Part 5 - Application/Challenge¶

Question #4 (challenge)¶

For the final part of this lab you are to build your own kNN classifier using feature engineering and preprocessing strategies of your choosing. You should optimize your classifier's performance, measured by the F1-score, using cross-validation. And you should report the final performance of your classifier on the test set.

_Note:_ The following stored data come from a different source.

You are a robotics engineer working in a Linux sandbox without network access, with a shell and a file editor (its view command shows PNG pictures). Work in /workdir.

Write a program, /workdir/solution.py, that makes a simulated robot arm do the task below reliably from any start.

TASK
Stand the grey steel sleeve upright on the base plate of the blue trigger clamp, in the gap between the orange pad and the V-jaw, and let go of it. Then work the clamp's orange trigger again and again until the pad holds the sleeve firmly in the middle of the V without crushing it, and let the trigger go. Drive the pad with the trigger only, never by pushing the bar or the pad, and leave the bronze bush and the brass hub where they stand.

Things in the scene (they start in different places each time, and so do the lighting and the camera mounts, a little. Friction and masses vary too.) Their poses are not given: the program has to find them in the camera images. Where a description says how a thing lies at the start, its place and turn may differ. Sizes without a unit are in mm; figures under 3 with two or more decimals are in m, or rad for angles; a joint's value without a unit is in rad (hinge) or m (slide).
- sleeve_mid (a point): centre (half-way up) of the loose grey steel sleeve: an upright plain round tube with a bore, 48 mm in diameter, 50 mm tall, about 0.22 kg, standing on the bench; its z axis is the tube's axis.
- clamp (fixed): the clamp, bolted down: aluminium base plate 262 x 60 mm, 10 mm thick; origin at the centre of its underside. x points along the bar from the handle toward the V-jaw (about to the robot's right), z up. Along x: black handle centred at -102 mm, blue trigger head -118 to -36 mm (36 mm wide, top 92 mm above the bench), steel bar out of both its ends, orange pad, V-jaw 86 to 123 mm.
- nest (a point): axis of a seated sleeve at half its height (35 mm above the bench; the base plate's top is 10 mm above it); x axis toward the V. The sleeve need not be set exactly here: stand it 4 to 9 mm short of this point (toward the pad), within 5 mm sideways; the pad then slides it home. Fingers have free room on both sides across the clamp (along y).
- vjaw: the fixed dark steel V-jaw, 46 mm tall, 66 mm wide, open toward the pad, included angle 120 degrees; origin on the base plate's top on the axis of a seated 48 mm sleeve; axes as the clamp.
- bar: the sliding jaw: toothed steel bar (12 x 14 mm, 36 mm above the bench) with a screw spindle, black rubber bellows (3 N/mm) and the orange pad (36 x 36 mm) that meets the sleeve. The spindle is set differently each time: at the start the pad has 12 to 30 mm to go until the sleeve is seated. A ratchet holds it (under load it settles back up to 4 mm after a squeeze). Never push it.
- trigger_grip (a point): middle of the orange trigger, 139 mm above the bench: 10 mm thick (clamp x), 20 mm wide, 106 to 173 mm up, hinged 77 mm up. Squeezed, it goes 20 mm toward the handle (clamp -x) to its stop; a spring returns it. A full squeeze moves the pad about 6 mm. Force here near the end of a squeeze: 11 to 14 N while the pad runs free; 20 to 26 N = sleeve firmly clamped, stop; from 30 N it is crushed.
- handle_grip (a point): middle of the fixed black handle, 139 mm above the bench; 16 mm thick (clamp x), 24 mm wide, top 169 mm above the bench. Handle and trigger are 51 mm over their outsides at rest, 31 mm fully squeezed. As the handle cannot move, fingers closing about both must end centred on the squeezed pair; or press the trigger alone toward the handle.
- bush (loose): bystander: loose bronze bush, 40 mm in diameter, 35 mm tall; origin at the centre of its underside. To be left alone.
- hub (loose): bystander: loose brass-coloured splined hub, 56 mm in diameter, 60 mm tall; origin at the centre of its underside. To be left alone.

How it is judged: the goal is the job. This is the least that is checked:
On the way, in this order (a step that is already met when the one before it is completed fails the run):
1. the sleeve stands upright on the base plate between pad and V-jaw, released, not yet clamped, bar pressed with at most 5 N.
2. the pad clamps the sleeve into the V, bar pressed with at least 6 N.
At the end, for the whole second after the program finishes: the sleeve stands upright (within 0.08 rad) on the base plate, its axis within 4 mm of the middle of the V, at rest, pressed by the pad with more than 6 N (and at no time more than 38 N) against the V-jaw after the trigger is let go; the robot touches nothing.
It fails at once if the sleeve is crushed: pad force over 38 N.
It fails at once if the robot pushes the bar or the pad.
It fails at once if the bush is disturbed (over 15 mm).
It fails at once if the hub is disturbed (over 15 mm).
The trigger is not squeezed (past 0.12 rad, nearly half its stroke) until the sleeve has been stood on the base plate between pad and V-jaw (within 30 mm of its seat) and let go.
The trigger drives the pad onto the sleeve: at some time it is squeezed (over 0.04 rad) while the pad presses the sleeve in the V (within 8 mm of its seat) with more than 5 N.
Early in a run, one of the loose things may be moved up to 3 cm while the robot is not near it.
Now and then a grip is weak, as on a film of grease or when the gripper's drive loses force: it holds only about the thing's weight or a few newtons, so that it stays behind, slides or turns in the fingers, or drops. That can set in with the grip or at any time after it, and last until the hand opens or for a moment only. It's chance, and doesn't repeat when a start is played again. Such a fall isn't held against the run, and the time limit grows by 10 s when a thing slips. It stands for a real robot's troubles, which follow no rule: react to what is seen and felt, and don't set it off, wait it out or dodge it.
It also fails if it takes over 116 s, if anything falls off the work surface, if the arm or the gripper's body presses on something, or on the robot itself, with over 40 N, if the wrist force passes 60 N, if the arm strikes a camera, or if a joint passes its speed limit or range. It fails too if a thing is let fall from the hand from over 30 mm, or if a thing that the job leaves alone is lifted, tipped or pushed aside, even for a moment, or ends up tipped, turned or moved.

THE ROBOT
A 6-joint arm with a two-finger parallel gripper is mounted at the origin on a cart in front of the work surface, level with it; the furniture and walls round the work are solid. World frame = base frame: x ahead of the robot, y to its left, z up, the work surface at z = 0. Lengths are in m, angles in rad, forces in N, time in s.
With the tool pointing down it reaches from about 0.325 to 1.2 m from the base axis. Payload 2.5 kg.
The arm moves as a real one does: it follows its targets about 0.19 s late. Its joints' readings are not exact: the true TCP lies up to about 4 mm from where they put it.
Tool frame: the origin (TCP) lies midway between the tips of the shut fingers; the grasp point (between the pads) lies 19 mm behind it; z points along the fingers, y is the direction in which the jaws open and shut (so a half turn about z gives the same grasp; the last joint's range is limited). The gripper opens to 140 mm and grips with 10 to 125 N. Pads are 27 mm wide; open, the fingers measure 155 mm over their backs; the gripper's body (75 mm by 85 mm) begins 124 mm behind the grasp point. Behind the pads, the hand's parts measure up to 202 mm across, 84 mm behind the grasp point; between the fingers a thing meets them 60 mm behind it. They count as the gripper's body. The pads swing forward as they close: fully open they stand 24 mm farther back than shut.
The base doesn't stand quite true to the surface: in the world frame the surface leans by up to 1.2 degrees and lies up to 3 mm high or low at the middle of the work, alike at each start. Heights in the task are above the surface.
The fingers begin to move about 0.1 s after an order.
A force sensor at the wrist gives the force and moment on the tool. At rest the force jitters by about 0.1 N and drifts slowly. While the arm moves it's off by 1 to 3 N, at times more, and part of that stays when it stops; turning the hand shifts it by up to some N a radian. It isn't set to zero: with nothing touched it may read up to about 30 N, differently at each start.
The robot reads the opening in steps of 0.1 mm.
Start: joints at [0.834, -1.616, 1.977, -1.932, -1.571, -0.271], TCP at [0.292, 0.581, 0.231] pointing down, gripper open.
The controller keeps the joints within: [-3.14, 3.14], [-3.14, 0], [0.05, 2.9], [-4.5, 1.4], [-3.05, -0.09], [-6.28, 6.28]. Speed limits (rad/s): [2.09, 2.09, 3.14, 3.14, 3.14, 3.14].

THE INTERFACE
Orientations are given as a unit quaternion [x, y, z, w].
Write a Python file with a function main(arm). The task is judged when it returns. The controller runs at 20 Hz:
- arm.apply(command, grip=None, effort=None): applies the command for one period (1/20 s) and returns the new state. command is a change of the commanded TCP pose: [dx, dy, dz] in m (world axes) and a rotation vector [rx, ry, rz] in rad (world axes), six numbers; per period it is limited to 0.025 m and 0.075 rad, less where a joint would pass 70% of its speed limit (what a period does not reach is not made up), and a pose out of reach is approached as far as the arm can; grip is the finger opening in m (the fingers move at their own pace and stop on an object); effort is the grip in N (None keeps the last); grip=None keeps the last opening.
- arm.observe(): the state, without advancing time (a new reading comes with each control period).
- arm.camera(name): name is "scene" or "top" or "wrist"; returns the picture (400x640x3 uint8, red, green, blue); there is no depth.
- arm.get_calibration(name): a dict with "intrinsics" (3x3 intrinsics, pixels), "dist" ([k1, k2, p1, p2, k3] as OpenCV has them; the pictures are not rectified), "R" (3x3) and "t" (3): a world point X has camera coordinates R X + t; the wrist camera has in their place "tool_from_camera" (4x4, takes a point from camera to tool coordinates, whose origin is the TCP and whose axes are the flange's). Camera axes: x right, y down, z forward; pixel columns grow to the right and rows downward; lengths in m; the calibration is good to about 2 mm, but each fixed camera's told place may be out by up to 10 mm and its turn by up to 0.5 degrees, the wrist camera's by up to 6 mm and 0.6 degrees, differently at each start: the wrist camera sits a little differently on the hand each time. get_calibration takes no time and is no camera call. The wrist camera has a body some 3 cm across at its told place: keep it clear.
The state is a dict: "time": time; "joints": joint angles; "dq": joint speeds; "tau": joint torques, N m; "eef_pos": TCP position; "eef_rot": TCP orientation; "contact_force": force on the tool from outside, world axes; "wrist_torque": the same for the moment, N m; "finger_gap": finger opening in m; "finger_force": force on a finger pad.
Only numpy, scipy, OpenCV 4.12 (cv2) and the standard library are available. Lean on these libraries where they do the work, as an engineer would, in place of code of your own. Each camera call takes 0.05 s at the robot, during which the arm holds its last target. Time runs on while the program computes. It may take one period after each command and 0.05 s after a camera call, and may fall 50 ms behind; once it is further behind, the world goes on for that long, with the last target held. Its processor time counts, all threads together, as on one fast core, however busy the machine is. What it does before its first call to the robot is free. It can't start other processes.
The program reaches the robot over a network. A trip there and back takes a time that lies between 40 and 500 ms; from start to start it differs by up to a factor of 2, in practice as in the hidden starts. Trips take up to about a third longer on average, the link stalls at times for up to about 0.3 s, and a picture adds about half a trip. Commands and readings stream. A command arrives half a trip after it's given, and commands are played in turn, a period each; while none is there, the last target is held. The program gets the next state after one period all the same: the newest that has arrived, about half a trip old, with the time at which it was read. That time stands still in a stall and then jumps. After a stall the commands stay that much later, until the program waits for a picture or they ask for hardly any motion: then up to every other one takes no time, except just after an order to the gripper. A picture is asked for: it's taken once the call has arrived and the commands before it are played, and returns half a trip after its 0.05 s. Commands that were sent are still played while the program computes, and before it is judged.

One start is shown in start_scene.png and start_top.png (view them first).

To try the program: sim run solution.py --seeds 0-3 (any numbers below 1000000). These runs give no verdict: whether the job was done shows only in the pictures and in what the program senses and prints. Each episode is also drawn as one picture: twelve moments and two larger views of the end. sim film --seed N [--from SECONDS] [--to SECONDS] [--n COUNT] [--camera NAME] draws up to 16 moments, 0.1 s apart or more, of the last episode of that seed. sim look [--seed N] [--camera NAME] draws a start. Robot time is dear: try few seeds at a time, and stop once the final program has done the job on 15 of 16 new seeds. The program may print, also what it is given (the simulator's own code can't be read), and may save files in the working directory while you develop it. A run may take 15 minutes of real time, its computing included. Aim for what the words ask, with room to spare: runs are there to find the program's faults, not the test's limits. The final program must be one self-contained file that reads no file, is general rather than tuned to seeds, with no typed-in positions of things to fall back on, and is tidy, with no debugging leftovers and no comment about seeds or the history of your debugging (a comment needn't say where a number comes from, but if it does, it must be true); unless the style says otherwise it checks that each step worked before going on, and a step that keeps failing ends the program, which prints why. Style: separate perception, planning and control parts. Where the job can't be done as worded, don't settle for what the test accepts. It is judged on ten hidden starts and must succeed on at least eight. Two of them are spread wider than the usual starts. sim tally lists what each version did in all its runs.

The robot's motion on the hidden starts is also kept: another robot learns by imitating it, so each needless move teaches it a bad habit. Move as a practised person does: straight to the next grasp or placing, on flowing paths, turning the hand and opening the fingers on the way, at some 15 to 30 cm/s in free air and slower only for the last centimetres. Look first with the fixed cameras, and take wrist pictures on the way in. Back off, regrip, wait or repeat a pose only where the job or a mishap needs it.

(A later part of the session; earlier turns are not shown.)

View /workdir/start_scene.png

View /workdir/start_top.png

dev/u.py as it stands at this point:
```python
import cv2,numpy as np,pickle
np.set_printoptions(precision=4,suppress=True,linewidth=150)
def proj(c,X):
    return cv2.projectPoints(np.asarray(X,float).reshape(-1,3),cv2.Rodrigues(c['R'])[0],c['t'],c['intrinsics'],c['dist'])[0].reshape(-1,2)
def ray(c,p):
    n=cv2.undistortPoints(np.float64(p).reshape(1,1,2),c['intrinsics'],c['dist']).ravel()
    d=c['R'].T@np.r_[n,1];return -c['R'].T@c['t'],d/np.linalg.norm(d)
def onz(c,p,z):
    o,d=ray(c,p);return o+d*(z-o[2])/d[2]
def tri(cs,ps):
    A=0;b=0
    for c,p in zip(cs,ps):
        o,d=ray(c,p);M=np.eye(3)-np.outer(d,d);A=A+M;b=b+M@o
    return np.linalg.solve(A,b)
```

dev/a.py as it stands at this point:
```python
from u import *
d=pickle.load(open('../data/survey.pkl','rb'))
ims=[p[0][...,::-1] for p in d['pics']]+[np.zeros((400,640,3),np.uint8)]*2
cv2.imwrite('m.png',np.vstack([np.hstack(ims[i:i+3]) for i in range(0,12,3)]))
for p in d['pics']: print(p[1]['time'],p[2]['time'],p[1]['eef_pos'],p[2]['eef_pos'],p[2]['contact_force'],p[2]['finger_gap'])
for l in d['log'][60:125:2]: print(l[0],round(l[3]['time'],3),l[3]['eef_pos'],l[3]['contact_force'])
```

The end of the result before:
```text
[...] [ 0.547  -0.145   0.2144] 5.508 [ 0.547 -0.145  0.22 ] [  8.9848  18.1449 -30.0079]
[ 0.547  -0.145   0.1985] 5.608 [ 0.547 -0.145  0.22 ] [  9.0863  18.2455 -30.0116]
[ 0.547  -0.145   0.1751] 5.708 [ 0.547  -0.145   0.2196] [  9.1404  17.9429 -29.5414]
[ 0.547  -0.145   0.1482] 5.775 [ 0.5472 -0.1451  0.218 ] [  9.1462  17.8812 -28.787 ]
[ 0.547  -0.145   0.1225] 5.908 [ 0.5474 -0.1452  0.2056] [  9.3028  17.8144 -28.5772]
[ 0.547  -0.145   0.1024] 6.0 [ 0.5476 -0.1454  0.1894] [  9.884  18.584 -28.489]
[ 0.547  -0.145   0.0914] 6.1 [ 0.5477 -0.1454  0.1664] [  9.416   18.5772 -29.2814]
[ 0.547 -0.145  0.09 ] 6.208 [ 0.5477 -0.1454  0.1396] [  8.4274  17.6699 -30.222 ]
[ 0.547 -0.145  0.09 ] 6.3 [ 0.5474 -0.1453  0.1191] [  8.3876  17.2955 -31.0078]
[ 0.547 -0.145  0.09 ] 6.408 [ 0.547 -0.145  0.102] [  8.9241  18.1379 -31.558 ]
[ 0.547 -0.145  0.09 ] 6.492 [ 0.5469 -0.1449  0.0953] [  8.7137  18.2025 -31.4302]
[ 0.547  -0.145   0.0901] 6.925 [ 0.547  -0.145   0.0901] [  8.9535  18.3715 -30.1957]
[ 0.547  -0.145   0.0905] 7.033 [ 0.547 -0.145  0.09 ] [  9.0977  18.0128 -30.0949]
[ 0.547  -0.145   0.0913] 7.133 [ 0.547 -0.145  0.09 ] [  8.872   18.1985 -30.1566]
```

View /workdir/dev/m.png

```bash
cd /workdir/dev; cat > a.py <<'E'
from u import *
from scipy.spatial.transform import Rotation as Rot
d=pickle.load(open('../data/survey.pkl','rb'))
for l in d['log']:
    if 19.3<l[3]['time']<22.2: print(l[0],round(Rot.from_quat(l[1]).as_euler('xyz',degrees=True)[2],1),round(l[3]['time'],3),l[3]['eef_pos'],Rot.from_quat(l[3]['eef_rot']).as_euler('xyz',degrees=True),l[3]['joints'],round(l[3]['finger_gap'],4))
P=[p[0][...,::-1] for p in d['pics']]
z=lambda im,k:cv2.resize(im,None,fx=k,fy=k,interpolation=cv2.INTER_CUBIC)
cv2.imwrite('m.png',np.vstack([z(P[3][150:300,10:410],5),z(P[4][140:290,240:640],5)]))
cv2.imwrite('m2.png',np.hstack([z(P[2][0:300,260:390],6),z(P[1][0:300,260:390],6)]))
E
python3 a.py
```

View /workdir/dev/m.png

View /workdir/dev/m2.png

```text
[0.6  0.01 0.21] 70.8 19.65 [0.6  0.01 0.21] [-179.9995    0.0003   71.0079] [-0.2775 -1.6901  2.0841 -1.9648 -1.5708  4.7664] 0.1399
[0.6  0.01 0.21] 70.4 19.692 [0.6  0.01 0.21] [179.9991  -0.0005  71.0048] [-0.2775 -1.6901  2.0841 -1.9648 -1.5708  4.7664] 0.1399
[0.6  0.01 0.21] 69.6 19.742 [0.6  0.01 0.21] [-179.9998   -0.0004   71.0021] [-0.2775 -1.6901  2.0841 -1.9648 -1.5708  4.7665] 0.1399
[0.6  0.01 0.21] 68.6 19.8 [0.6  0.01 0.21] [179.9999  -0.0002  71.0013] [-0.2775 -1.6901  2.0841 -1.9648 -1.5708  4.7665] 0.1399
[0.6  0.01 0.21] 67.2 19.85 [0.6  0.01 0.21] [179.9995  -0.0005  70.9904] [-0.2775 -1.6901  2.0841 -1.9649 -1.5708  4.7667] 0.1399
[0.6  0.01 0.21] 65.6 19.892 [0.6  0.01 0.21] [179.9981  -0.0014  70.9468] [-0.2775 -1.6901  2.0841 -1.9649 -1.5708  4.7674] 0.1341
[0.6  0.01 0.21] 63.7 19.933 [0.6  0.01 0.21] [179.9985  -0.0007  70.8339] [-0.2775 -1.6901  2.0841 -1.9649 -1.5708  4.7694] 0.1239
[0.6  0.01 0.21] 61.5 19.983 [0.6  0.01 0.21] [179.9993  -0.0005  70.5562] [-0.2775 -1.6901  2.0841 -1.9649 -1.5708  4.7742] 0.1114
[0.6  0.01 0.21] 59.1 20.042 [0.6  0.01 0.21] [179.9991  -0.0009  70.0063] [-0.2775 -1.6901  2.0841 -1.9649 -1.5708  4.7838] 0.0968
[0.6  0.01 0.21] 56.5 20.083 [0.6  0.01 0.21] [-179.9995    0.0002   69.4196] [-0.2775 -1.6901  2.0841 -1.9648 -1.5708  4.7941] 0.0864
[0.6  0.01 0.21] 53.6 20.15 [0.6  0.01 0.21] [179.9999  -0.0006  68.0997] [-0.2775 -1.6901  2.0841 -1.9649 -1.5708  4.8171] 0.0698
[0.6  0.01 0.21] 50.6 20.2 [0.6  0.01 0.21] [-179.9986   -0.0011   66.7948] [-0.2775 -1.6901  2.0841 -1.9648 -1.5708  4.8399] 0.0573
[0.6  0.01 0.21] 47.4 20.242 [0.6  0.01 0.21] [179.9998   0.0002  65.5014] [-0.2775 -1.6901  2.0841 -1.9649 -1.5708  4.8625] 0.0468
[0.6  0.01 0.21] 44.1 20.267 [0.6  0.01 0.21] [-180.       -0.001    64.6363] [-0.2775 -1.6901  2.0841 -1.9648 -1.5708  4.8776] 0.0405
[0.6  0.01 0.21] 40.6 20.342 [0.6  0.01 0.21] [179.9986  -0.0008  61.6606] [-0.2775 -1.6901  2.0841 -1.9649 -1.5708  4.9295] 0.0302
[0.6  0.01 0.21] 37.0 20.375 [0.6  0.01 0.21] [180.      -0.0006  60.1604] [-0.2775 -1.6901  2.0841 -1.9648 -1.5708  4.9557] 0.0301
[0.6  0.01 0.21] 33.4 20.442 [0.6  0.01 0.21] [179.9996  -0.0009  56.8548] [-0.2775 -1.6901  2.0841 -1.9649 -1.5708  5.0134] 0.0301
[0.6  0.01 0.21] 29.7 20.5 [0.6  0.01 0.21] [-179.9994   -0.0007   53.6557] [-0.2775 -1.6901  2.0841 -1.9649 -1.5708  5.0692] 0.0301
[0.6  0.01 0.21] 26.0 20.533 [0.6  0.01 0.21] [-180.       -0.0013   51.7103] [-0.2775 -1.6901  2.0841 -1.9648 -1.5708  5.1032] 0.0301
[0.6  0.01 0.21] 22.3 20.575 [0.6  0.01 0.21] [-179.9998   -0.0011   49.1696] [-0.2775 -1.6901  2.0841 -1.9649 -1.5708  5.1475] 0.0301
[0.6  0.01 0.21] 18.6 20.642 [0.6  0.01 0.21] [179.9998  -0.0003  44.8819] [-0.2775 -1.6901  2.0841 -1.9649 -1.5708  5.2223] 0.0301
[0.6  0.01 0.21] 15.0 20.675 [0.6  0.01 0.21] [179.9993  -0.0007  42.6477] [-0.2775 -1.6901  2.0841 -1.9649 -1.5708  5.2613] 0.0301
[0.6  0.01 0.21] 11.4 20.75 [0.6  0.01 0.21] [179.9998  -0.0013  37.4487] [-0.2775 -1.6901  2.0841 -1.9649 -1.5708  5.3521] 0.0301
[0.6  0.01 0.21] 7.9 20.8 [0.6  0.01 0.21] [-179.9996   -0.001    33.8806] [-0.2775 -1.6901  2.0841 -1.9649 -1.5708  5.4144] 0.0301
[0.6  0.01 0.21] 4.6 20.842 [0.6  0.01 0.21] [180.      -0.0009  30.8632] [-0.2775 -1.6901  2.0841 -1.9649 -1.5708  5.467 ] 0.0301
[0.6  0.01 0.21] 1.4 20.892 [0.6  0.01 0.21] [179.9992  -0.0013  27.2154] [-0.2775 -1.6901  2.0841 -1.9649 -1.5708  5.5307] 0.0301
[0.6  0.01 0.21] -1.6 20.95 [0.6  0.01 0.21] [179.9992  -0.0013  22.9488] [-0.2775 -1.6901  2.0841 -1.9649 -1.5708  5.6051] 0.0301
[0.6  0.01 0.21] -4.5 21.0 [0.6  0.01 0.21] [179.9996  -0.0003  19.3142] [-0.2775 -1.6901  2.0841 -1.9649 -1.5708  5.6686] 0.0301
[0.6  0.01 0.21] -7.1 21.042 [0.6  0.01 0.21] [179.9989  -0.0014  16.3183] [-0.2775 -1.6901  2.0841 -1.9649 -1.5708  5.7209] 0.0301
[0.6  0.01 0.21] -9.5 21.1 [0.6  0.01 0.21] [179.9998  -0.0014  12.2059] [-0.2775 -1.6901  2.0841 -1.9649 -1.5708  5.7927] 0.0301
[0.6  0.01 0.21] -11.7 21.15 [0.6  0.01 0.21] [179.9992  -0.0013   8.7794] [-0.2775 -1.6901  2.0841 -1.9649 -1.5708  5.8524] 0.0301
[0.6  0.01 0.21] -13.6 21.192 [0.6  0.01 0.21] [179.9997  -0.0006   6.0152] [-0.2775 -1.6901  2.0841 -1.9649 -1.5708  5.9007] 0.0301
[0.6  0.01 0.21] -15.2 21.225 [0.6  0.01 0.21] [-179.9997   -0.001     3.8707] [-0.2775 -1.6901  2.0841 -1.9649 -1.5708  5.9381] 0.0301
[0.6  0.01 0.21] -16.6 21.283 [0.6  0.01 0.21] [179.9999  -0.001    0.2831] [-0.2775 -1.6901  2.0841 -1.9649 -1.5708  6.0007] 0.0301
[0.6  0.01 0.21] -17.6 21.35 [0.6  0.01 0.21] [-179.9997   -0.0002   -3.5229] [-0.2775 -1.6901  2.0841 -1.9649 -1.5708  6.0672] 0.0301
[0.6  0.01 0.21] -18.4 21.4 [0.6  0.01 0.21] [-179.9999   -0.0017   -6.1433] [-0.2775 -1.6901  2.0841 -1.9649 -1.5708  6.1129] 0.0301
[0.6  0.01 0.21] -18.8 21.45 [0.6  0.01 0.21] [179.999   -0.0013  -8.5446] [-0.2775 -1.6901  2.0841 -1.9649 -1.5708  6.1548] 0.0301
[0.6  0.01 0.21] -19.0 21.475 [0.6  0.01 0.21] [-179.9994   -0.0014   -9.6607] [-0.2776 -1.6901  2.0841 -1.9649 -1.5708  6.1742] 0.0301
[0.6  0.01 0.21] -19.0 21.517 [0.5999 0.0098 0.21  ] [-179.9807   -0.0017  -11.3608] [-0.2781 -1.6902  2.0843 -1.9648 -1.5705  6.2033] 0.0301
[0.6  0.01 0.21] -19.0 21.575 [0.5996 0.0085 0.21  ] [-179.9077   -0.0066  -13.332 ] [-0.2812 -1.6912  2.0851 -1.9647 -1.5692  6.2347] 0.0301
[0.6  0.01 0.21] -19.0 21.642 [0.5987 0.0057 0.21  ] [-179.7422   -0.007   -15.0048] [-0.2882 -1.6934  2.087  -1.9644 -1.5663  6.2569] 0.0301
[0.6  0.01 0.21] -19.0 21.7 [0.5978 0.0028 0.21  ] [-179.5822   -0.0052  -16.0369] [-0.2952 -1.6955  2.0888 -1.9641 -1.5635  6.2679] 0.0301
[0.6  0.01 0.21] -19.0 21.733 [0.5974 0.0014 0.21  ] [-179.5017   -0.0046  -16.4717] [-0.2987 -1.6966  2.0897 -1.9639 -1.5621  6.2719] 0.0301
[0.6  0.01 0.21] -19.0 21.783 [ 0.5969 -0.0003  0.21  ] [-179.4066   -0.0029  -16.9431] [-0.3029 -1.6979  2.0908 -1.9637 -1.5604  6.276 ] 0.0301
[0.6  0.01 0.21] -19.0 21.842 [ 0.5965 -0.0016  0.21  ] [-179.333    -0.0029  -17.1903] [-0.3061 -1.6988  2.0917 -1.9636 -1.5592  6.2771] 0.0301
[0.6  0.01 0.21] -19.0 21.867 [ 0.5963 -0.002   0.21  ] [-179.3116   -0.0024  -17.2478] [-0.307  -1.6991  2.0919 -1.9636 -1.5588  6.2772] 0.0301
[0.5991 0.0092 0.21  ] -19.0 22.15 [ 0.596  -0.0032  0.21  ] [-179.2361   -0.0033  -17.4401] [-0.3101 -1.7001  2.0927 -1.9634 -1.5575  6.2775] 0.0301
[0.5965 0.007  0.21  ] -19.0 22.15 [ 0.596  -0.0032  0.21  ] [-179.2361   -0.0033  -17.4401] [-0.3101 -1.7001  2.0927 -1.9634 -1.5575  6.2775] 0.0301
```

As a benchmark, preprocessing with max-absolute scaling before fitting a kNN classifier with 15 neighbors using the predictors defined earlier in this lab, along with two additional features related to capitalization and non-alphanumeric characters, achieves a cross validated F1-score of approximately 0.90 (and a cross-validated accuracy of roughly 97%). To get full credit for this question, you must beat this benchmark F1-score (assessed via cross-validation on the training set, since you should only use the test set for final evaluation).

Hint: I encourage you to look at this list of string methods. In particular, you might find isalpha, isupper, and endswith('!') to be useful in reaching the benchmark.